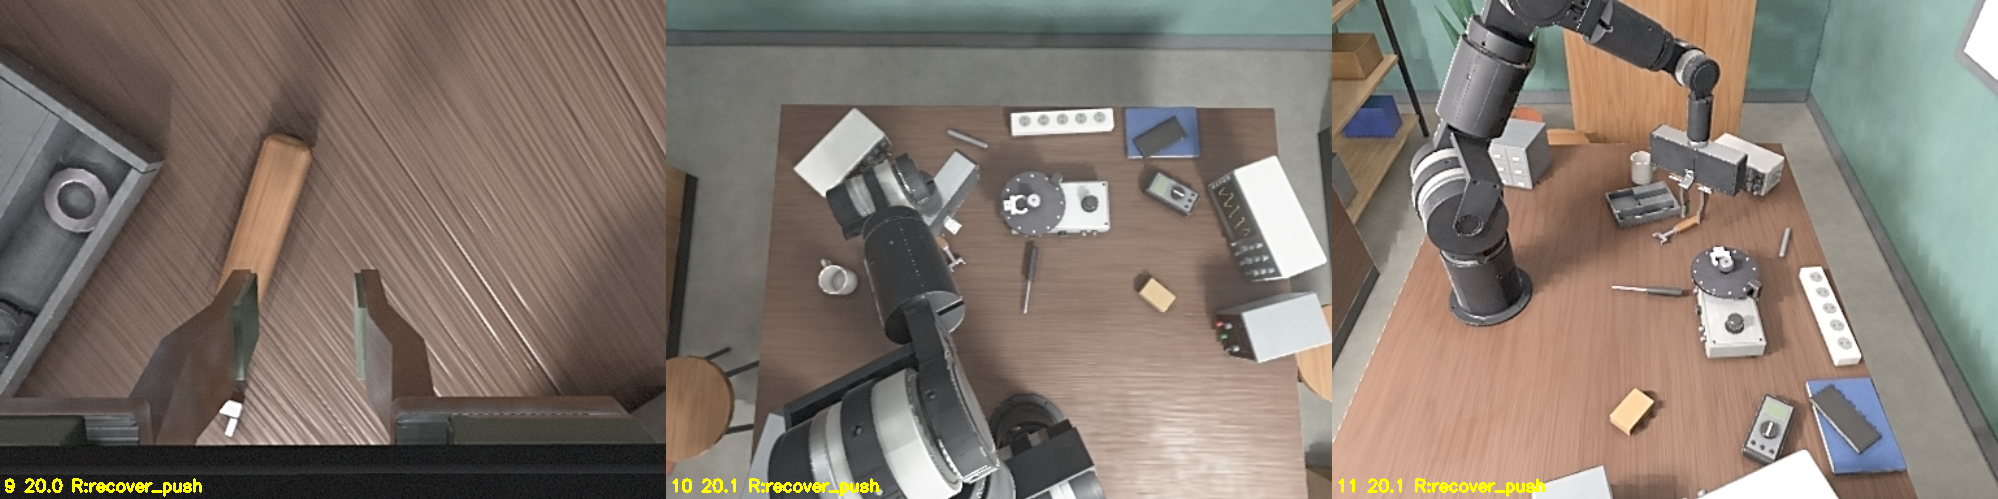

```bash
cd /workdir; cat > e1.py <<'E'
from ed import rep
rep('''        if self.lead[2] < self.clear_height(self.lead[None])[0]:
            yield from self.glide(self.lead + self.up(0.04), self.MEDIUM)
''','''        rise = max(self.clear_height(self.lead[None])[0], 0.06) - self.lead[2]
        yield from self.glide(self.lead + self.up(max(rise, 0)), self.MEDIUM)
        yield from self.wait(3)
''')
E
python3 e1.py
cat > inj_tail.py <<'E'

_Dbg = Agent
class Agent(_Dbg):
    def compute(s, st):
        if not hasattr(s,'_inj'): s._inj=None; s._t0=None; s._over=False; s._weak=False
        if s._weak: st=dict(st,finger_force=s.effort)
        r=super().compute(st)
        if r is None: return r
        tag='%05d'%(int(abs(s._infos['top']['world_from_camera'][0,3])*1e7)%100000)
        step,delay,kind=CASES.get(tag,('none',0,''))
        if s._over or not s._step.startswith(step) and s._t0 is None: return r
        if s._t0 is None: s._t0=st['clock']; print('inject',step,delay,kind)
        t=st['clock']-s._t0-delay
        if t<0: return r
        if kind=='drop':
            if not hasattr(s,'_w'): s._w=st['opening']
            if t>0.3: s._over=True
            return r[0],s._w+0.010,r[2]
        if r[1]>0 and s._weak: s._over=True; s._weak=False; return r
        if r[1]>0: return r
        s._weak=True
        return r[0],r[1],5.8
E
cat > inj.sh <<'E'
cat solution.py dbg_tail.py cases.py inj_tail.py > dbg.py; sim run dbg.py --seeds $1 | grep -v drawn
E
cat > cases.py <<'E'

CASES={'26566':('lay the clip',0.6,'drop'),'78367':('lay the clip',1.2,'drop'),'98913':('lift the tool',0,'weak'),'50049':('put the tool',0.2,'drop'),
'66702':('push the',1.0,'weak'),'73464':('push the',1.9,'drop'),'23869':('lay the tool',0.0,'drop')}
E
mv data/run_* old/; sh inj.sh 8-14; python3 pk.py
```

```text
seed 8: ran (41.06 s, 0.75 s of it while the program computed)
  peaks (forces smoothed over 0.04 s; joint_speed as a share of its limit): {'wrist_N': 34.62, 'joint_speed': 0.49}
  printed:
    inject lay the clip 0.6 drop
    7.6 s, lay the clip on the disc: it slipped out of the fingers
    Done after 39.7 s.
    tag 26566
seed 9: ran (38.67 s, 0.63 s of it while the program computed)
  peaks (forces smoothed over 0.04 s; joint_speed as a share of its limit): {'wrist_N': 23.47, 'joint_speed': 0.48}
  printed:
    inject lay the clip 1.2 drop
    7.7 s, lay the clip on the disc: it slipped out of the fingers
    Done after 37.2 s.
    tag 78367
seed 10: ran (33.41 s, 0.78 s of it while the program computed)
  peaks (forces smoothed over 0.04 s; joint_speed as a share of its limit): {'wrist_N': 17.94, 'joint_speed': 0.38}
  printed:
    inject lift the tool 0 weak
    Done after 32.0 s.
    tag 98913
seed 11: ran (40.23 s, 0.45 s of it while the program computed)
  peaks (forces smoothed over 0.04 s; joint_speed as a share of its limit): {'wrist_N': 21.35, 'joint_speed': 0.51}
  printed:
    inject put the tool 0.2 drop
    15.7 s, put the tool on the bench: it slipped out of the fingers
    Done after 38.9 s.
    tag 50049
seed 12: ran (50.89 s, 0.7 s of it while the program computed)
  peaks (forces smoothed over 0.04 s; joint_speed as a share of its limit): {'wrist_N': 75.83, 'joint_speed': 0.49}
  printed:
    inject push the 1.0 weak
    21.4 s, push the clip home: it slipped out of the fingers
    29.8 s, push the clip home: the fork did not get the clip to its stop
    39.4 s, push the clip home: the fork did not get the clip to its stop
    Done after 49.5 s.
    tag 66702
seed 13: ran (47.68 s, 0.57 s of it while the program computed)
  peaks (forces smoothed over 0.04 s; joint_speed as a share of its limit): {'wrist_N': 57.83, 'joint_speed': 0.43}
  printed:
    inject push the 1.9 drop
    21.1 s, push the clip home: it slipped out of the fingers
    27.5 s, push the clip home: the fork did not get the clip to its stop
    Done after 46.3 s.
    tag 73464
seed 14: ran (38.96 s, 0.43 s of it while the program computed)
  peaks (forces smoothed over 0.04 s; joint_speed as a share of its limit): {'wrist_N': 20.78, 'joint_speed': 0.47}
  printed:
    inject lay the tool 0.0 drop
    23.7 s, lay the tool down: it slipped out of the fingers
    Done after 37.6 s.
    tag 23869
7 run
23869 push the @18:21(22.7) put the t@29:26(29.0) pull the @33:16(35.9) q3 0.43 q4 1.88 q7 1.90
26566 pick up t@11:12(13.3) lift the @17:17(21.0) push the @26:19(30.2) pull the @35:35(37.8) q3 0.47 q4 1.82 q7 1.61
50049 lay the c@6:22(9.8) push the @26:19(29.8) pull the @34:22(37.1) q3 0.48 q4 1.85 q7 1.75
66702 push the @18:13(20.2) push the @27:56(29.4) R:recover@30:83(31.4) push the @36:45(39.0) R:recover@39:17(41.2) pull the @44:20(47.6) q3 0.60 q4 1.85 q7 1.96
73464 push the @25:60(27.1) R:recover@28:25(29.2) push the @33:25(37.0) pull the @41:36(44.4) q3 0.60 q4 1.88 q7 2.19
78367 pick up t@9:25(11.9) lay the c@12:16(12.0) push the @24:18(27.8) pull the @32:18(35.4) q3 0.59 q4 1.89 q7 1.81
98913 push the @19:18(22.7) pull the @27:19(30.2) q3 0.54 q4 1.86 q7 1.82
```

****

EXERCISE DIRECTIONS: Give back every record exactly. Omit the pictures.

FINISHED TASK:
```bash
cd /workdir; cat > e1.py <<'E'
from ed import rep
rep('''        if self.lead[2] < self.clear_height(self.lead[None])[0]:
            yield from self.glide(self.lead + self.up(0.04), self.MEDIUM)
''','''        rise = max(self.clear_height(self.lead[None])[0], 0.06) - self.lead[2]
        yield from self.glide(self.lead + self.up(max(rise, 0)), self.MEDIUM)
        yield from self.wait(3)
''')
E
python3 e1.py
cat > inj_tail.py <<'E'

_Dbg = Agent
class Agent(_Dbg):
    def compute(s, st):
        if not hasattr(s,'_inj'): s._inj=None; s._t0=None; s._over=False; s._weak=False
        if s._weak: st=dict(st,finger_force=s.effort)
        r=super().compute(st)
        if r is None: return r
        tag='%05d'%(int(abs(s._infos['top']['world_from_camera'][0,3])*1e7)%100000)
        step,delay,kind=CASES.get(tag,('none',0,''))
        if s._over or not s._step.startswith(step) and s._t0 is None: return r
        if s._t0 is None: s._t0=st['clock']; print('inject',step,delay,kind)
        t=st['clock']-s._t0-delay
        if t<0: return r
        if kind=='drop':
            if not hasattr(s,'_w'): s._w=st['opening']
            if t>0.3: s._over=True
            return r[0],s._w+0.010,r[2]
        if r[1]>0 and s._weak: s._over=True; s._weak=False; return r
        if r[1]>0: return r
        s._weak=True
        return r[0],r[1],5.8
E
cat > inj.sh <<'E'
cat solution.py dbg_tail.py cases.py inj_tail.py > dbg.py; sim run dbg.py --seeds $1 | grep -v drawn
E
cat > cases.py <<'E'

CASES={'26566':('lay the clip',0.6,'drop'),'78367':('lay the clip',1.2,'drop'),'98913':('lift the tool',0,'weak'),'50049':('put the tool',0.2,'drop'),
'66702':('push the',1.0,'weak'),'73464':('push the',1.9,'drop'),'23869':('lay the tool',0.0,'drop')}
E
mv data/run_* old/; sh inj.sh 8-14; python3 pk.py
```

```text
seed 8: ran (41.06 s, 0.75 s of it while the program computed)
  peaks (forces smoothed over 0.04 s; joint_speed as a share of its limit): {'wrist_N': 34.62, 'joint_speed': 0.49}
  printed:
    inject lay the clip 0.6 drop
    7.6 s, lay the clip on the disc: it slipped out of the fingers
    Done after 39.7 s.
    tag 26566
seed 9: ran (38.67 s, 0.63 s of it while the program computed)
  peaks (forces smoothed over 0.04 s; joint_speed as a share of its limit): {'wrist_N': 23.47, 'joint_speed': 0.48}
  printed:
    inject lay the clip 1.2 drop
    7.7 s, lay the clip on the disc: it slipped out of the fingers
    Done after 37.2 s.
    tag 78367
seed 10: ran (33.41 s, 0.78 s of it while the program computed)
  peaks (forces smoothed over 0.04 s; joint_speed as a share of its limit): {'wrist_N': 17.94, 'joint_speed': 0.38}
  printed:
    inject lift the tool 0 weak
    Done after 32.0 s.
    tag 98913
seed 11: ran (40.23 s, 0.45 s of it while the program computed)
  peaks (forces smoothed over 0.04 s; joint_speed as a share of its limit): {'wrist_N': 21.35, 'joint_speed': 0.51}
  printed:
    inject put the tool 0.2 drop
    15.7 s, put the tool on the bench: it slipped out of the fingers
    Done after 38.9 s.
    tag 50049
seed 12: ran (50.89 s, 0.7 s of it while the program computed)
  peaks (forces smoothed over 0.04 s; joint_speed as a share of its limit): {'wrist_N': 75.83, 'joint_speed': 0.49}
  printed:
    inject push the 1.0 weak
    21.4 s, push the clip home: it slipped out of the fingers
    29.8 s, push the clip home: the fork did not get the clip to its stop
    39.4 s, push the clip home: the fork did not get the clip to its stop
    Done after 49.5 s.
    tag 66702
seed 13: ran (47.68 s, 0.57 s of it while the program computed)
  peaks (forces smoothed over 0.04 s; joint_speed as a share of its limit): {'wrist_N': 57.83, 'joint_speed': 0.43}
  printed:
    inject push the 1.9 drop
    21.1 s, push the clip home: it slipped out of the fingers
    27.5 s, push the clip home: the fork did not get the clip to its stop
    Done after 46.3 s.
    tag 73464
seed 14: ran (38.96 s, 0.43 s of it while the program computed)
  peaks (forces smoothed over 0.04 s; joint_speed as a share of its limit): {'wrist_N': 20.78, 'joint_speed': 0.47}
  printed:
    inject lay the tool 0.0 drop
    23.7 s, lay the tool down: it slipped out of the fingers
    Done after 37.6 s.
    tag 23869
7 run
23869 push the @18:21(22.7) put the t@29:26(29.0) pull the @33:16(35.9) q3 0.43 q4 1.88 q7 1.90
26566 pick up t@11:12(13.3) lift the @17:17(21.0) push the @26:19(30.2) pull the @35:35(37.8) q3 0.47 q4 1.82 q7 1.61
50049 lay the c@6:22(9.8) push the @26:19(29.8) pull the @34:22(37.1) q3 0.48 q4 1.85 q7 1.75
66702 push the @18:13(20.2) push the @27:56(29.4) R:recover@30:83(31.4) push the @36:45(39.0) R:recover@39:17(41.2) pull the @44:20(47.6) q3 0.60 q4 1.85 q7 1.96
73464 push the @25:60(27.1) R:recover@28:25(29.2) push the @33:25(37.0) pull the @41:36(44.4) q3 0.60 q4 1.88 q7 2.19
78367 pick up t@9:25(11.9) lay the c@12:16(12.0) push the @24:18(27.8) pull the @32:18(35.4) q3 0.59 q4 1.89 q7 1.81
98913 push the @19:18(22.7) pull the @27:19(30.2) q3 0.54 q4 1.86 q7 1.82
```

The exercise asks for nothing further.